The scheme to move the Earth was the most memorable aspect of Niven's story, and I'm looking forward to reading your take on how to do it.
no subject
Date: 2009-03-16 02:43 pm (UTC)I completely agree about the potassium deficiency -- and as you and probably most people reading this already know, there are decades of criticism examining Niven's science mistakes -- that kind of criticism is what makes Hard Sf fun. Two thoughts: 1) I think Niven's later work is unpopular primarily because his narrative technique changed -- his books became much harder to enjoy just at the words and sentences level. I obviously am a Niven fan, but I just couldn't figure out what was going on in Rainbow Mars. 2) The potassium deficiency is just a particular egregious example of Niven playing the Hard SF game and making a regrettable mistake. In comparison, what annoyed me about his first collaboration with Lerner (I haven't read the sequel), is that they didn't seem to engage their imaginations to create a plausible alien world over most of the book. The Puppeteer's computing environment was central to the plot, and yet it was depicted as ridiculously similar to our own contemporary computing environments -- Niven and Lerner didn't even try to imagine to something different, nor try to explain why there might be similarities, despite the technology having a completely different origin and being in a much different state of maturity. That seems much worse than what happened in Destiny's Road.
--
I look forward to reading fictional proposals for and/or commentary on techniques for moving the Earth. Sounds like fun! The last I heard, Gregory Laughlin (from the Systemic blog oklo.org) co-authored a paper that described a plausible way to to this and I haven't seen the idea used in science fiction. (Has anyone else?) The idea was to shepherd a medium size asteroid to make nearly yearly passes for 5,000 or so years. This seems to be the paper http://arxiv.org/pdf/astro-ph/0102126 and googling "Moving the earth" and "Gregory Laughlin" yields many popular discussions of the idea.
no subject
Date: 2009-03-16 05:31 pm (UTC)My point is (at risk of getting too deep into the minutiae of AWOoT) this: there's a 5:1 gender split, female/male, in the normal humans. This means around 80% of the male population are being recruited by the boys.

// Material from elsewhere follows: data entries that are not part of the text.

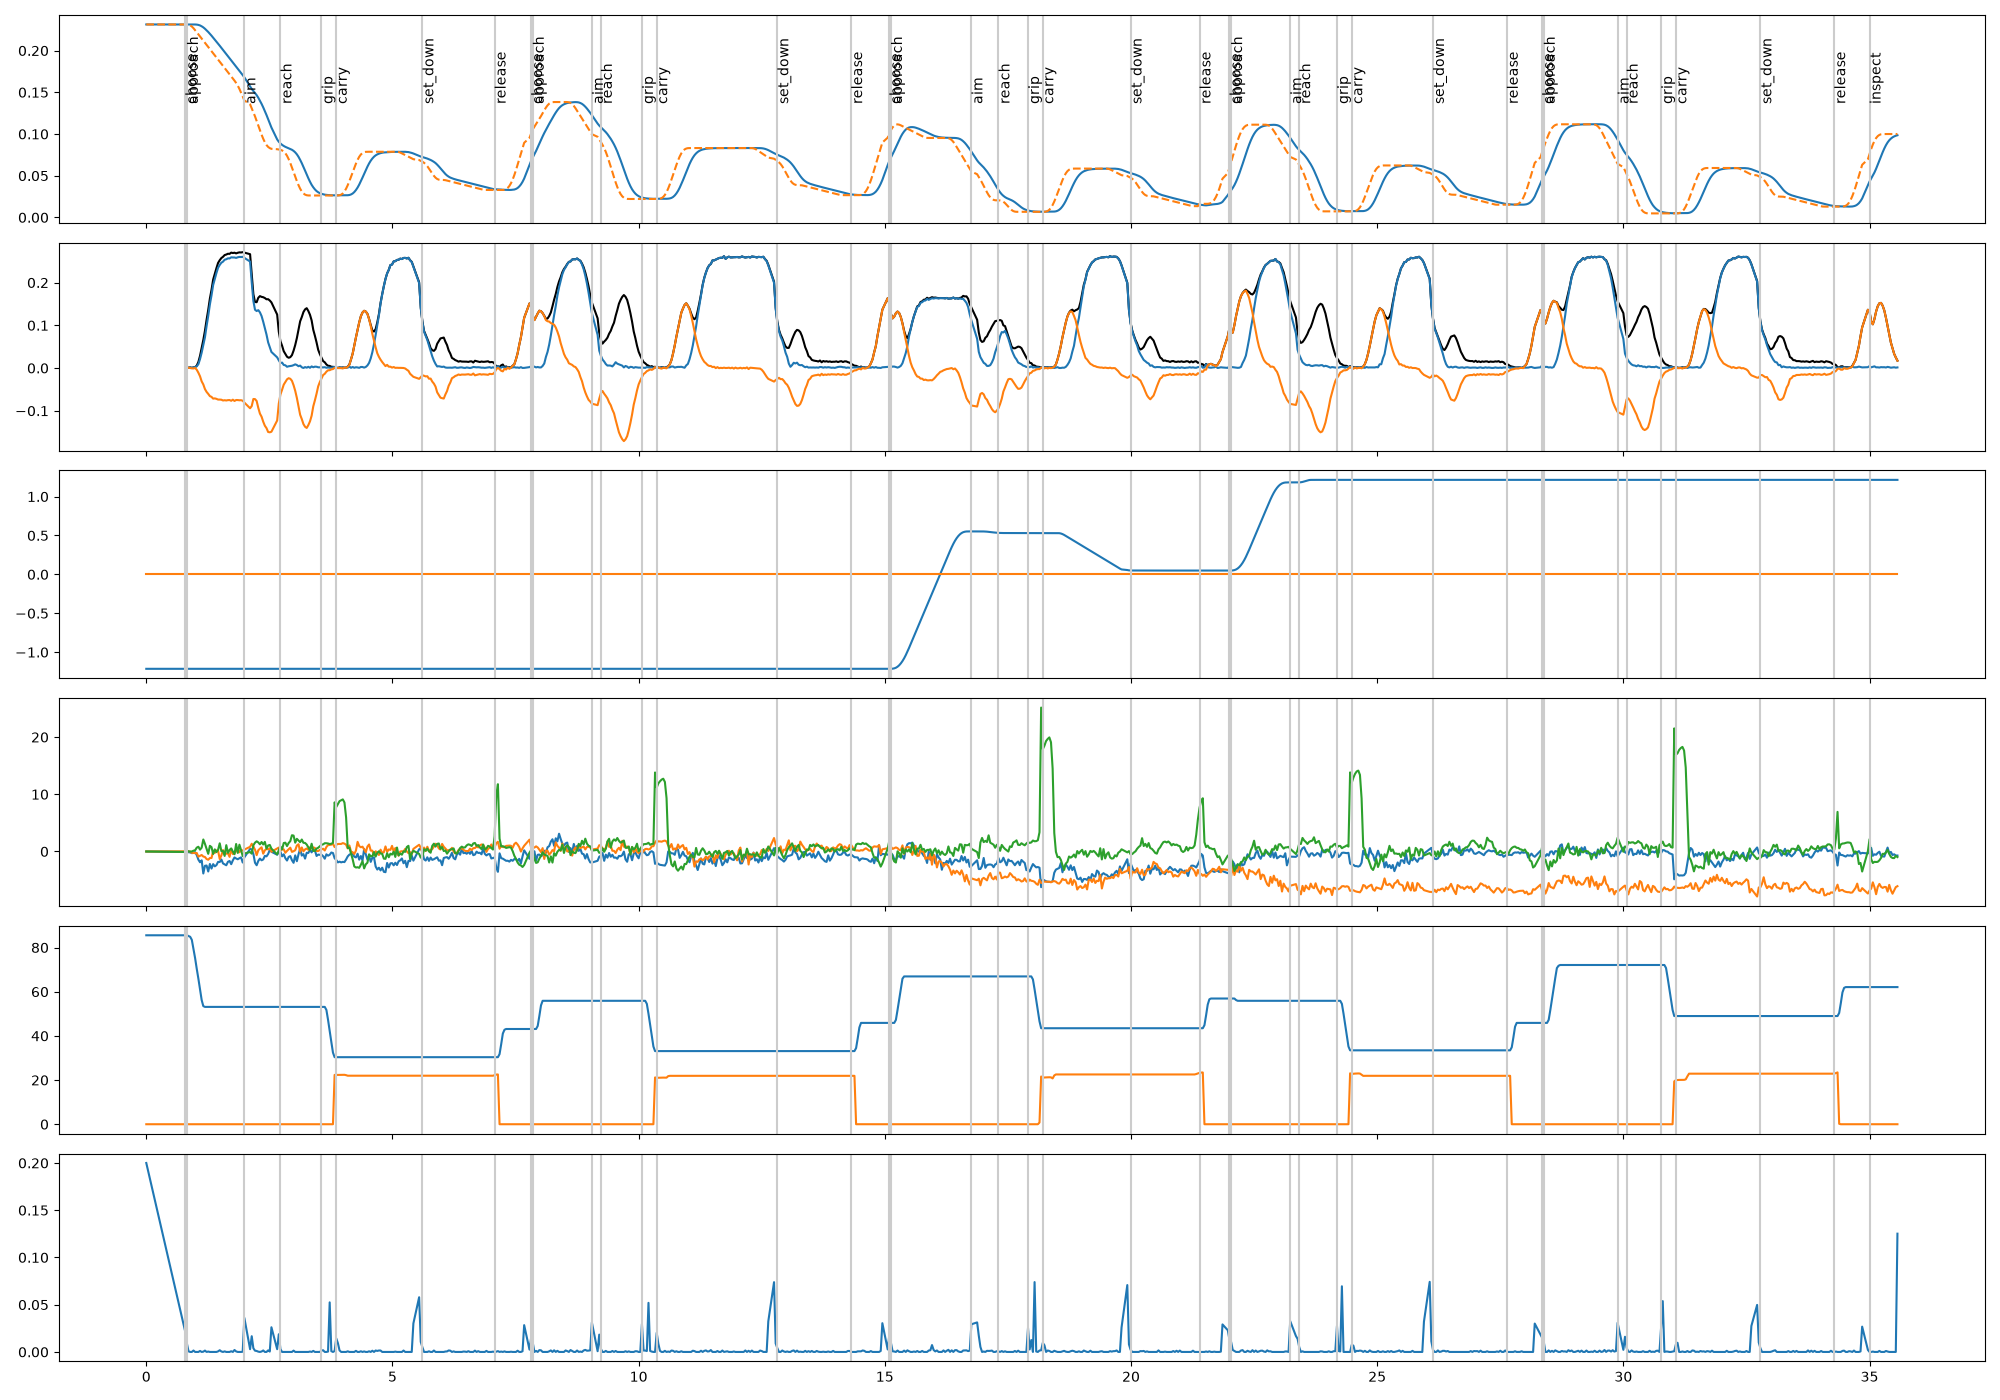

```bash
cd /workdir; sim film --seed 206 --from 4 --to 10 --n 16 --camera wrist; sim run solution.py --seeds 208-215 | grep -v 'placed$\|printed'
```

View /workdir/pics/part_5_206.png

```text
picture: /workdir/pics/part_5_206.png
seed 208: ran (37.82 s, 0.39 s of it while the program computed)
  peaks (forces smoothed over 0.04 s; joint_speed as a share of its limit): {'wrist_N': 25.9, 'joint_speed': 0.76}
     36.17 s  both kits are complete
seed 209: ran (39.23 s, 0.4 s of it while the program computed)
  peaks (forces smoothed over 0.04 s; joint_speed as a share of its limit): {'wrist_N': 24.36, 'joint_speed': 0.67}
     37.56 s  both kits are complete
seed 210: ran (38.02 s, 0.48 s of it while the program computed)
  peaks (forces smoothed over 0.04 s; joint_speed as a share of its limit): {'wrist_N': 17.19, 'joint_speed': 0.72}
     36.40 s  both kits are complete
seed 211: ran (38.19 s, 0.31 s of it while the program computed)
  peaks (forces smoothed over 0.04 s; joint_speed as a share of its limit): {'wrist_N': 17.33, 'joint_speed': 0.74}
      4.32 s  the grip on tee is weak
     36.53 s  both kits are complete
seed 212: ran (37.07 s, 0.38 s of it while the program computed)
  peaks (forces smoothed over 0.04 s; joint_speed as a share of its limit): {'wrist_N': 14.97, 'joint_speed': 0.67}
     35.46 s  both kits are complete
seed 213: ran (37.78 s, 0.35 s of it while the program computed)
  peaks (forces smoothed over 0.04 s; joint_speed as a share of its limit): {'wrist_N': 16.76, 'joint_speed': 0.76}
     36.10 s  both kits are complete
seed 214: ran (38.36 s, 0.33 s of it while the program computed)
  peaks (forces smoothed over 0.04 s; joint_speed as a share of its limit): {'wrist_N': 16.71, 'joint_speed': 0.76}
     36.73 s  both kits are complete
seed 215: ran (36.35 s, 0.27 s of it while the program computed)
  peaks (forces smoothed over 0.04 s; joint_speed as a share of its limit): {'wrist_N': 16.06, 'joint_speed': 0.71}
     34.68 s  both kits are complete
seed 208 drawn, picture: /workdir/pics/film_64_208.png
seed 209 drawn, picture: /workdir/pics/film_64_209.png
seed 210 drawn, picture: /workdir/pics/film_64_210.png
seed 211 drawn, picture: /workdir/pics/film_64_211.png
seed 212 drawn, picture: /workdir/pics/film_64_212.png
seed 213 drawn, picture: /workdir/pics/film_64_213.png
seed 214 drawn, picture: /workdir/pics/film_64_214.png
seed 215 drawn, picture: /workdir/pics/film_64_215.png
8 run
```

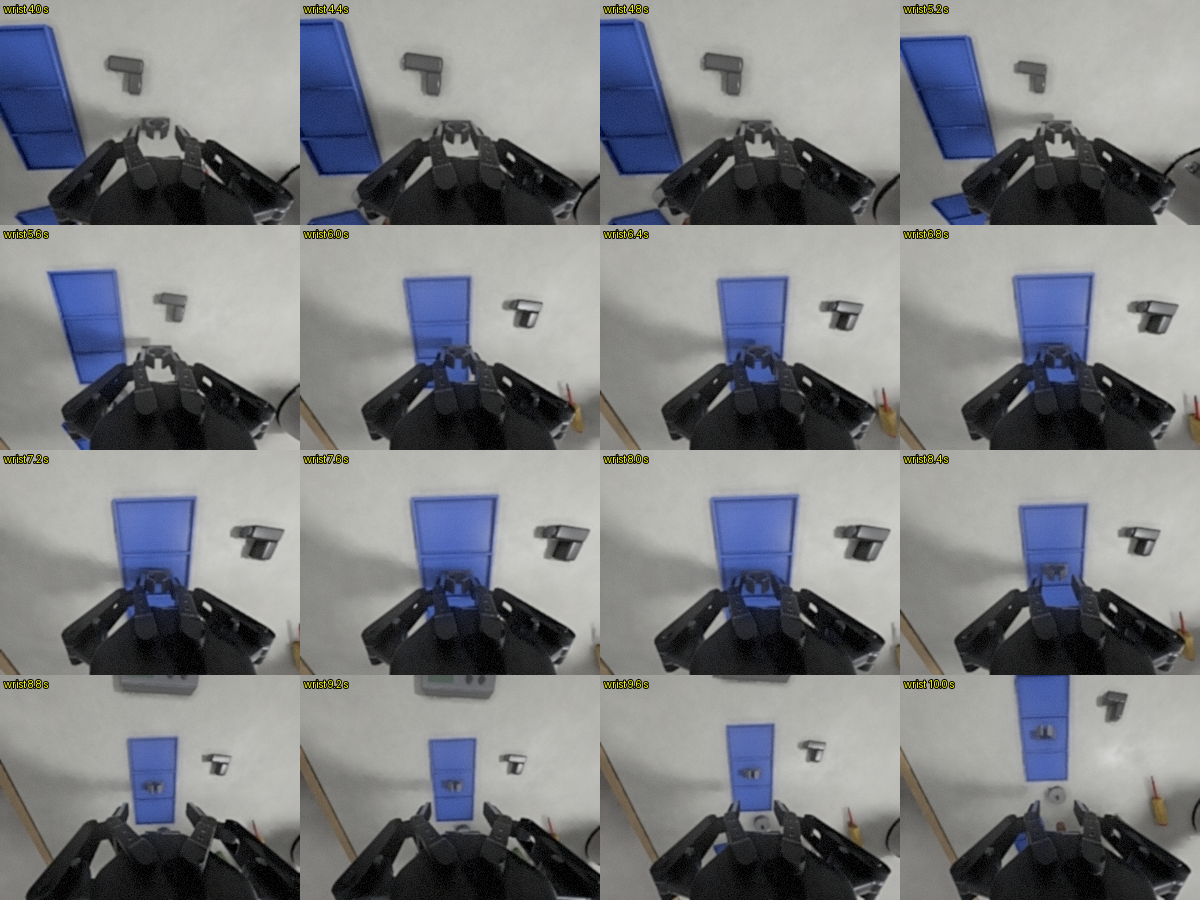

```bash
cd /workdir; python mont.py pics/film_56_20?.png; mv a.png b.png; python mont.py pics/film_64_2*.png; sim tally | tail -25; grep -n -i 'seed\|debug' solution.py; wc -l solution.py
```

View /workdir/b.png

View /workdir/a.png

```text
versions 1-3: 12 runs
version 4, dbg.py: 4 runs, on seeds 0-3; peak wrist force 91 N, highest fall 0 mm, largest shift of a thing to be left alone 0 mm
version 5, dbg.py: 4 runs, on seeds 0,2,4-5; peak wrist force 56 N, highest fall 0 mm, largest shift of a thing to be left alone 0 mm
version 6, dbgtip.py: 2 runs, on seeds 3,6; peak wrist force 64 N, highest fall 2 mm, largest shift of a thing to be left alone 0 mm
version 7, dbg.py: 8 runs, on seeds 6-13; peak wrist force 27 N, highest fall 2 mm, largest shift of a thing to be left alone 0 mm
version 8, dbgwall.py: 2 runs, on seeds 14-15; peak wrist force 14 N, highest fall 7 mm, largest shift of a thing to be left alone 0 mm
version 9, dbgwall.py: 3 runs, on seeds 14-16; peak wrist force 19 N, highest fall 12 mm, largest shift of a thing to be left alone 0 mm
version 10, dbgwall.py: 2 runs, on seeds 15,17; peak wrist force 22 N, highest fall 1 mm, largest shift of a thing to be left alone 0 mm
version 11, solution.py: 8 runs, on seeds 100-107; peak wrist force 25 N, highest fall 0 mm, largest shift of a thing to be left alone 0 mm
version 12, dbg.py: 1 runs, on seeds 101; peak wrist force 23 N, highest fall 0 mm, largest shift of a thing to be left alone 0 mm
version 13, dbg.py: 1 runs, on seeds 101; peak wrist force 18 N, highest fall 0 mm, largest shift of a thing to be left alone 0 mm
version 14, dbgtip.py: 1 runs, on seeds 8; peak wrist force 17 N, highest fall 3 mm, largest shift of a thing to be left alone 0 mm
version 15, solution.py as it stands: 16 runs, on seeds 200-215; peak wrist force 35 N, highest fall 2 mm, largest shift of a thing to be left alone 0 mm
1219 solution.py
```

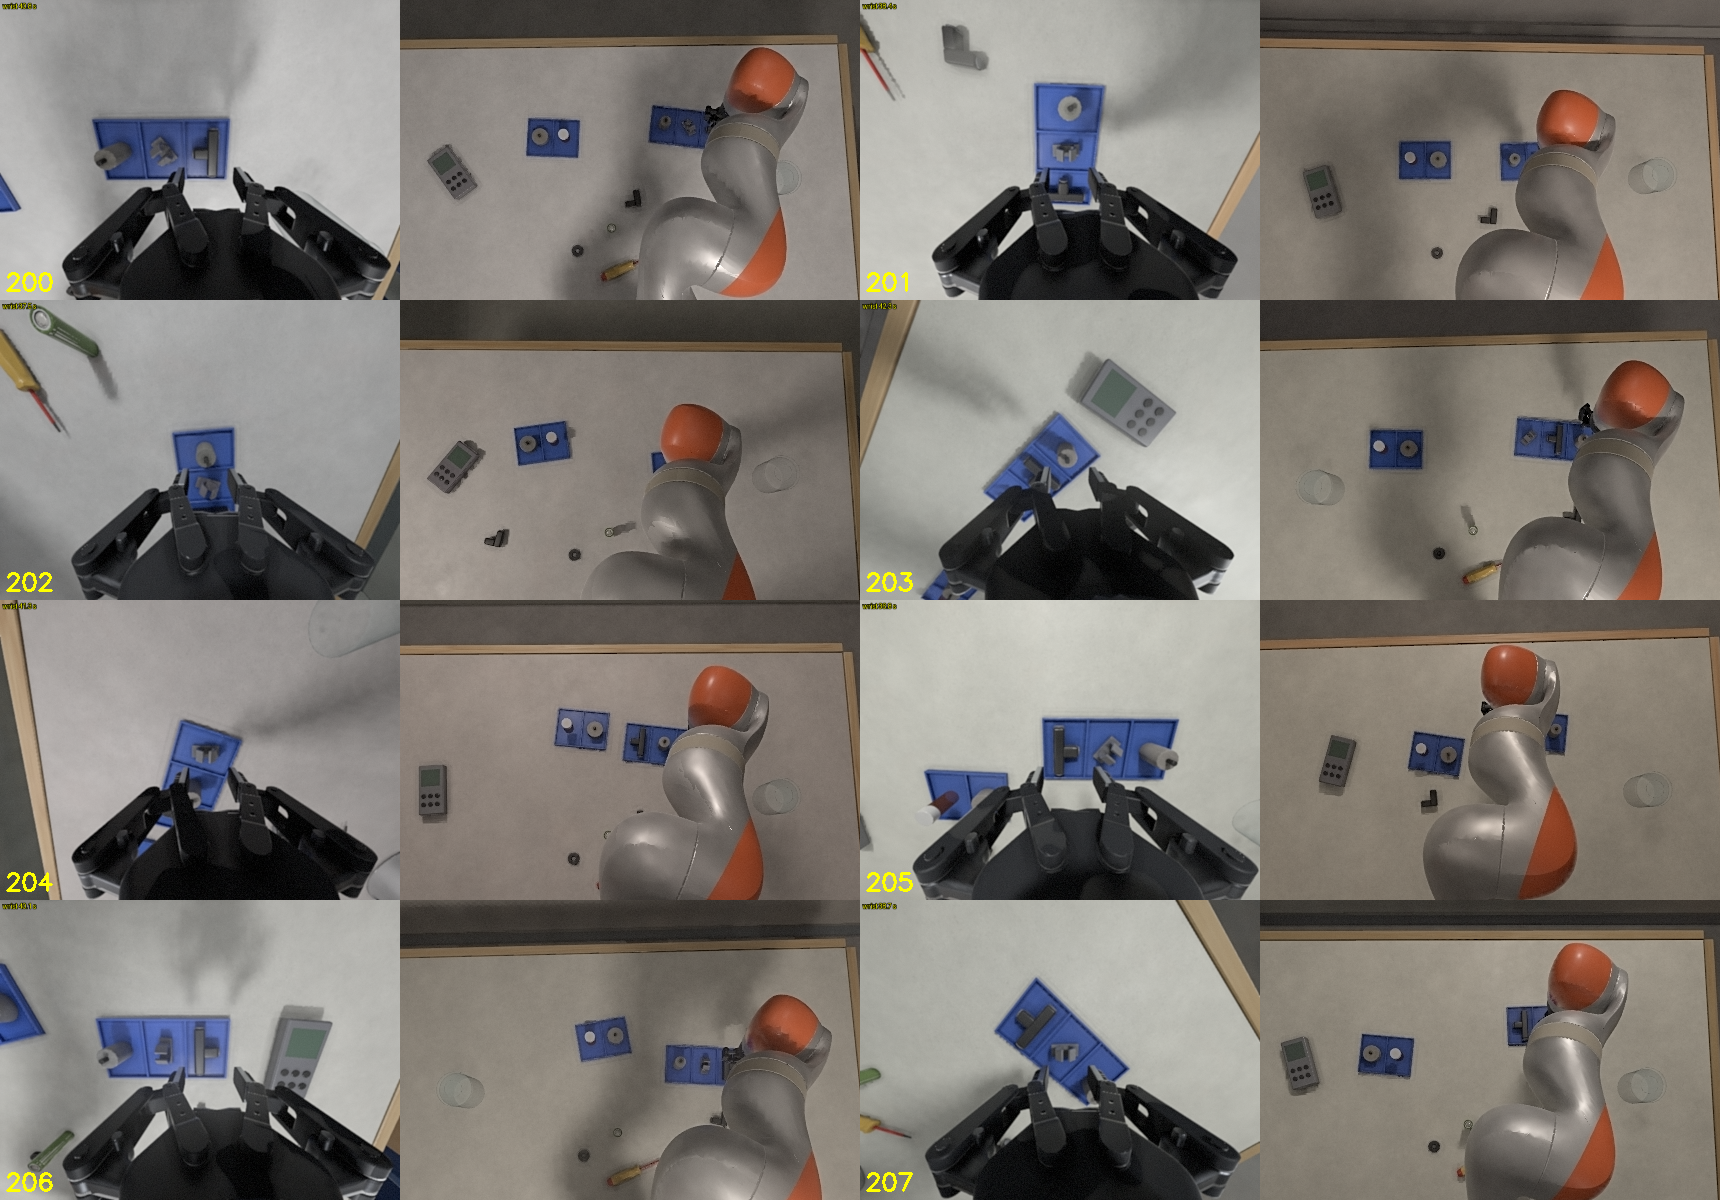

Which means these "immortals" have an average life expectancy barely longer than the "normal humans" -- unless there is a vastly higher population of "boys" wandering around than we see (in which case, why does the group we are shown know the breeder colony as individuals?). There seems to be a basic arithmetic error hiding in here somewhere ...
(I used a variation on the Laughlin proposal which I think makes it work better -- albeit over a longer time period.)
no subject
Date: 2009-03-16 07:45 pm (UTC)The scheme to move the Earth was the most memorable aspect of Niven's story, and I'm looking forward to reading your take on how to do it.